Question

In a fancy hotel, the back of the elevator is made of glass so that you can enjoy a lovely view on your ride. The elevator travels at an average speed of \(1.75 \mathrm{~m} / \mathrm{s}\). A boy on the 15th floor, \(80.0 \mathrm{~m}\) above the ground level, drops a rock at the same instant the elevator starts its ascent from the 1st to the 5th floor. Assume the elevator travels at its average speed for the entire trip and neglect the dimensions of the elevator. a) How long after it was dropped do you see the rock? b) How long does it take for the rock to reach ground level?

Short answer

b) What is the time it takes for the rock to reach the ground level?

Step-by-step solution

Calculate initial height difference

We are given that the boy is on the 15th floor, which is \(80.0 \mathrm{~m}\).
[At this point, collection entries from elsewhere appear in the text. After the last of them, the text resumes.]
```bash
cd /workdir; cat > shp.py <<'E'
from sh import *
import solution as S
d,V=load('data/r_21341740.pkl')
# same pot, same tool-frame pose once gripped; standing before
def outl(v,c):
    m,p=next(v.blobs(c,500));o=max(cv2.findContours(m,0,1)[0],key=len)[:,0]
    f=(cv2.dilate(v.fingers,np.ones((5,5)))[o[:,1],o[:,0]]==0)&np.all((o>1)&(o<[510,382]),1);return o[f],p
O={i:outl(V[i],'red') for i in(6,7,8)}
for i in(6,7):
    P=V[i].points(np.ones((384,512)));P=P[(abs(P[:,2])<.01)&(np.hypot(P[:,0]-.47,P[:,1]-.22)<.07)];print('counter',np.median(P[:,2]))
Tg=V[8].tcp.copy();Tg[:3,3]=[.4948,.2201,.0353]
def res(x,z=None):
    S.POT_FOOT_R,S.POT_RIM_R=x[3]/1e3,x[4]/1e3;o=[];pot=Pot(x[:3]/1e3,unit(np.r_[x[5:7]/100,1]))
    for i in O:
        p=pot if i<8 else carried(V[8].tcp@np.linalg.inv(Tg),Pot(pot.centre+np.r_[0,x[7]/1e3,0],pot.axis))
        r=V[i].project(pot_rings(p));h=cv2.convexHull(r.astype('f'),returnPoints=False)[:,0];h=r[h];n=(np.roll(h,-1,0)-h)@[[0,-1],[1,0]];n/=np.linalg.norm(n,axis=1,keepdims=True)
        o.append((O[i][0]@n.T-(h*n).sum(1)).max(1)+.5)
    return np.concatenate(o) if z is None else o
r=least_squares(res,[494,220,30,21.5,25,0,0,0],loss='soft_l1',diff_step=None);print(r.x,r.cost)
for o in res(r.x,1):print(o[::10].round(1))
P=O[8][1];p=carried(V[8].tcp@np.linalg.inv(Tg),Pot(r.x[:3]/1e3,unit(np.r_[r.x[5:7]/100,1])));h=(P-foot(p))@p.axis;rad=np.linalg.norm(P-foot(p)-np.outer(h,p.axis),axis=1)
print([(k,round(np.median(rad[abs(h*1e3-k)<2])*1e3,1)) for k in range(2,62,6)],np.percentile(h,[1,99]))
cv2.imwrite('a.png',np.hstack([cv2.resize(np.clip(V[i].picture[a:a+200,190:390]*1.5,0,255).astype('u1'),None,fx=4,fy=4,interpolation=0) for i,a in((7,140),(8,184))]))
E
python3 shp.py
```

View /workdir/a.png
The elevator is at the ground level, so the initial height difference is: \(h_{initial} = 80.0 \mathrm{~m}\) **Step 2: Calculate the moment the rock becomes visible to the elevator**

Determine when the rock is visible

For the rock to become visible to the elevator, we have to equate their heights: \(h_{elevator} = h_{rock}\) \(v_{elevator} \cdot t_{visible} = 80.0 \mathrm{~m} - \frac{1}{2}g \cdot t_{visible}^2\) Plugging the given value of \(v_{elevator} = 1.75 \mathrm{~m} / \mathrm{s}\), and \(g = 9.8 \mathrm{~m} / \mathrm{s}^2\), we get: \(1.75 \mathrm{~m} / \mathrm{s} \cdot t_{visible} = 80 \mathrm{~m} - \frac{1}{2}(9.8 \mathrm{~m} / \mathrm{s}^2) \cdot t_{visible}^2\) Carefully solve this equation for \(t_{visible}\), which will give you the time after which the rock becomes visible to the elevator. **Step 3: Calculate the time it takes for the rock to reach ground level**

Determine the time for the rock to reach ground level

To find the time it takes for the rock to reach the ground level, we use the equation of motion for the rock: \(d_{rock} = 80.0\mathrm{~m} - \frac{1}{2}g \cdot t_{ground}^2\) Plugging the values, we get: \(0 = 80\mathrm{~m} - \frac{1}{2}(9.8\mathrm{~m} / \mathrm{s}^2) \cdot t_{ground}^2\) Carefully solve this equation for \(t_{ground}\), which will give you the time it takes for the rock to reach ground level.

Key concepts

Kinematics

Kinematics is a fundamental concept in physics that deals with the motion of objects without considering the forces causing the motion. When analyzing problems like the one with the rock and elevator, it's all about understanding the relationship between distance, speed, and time.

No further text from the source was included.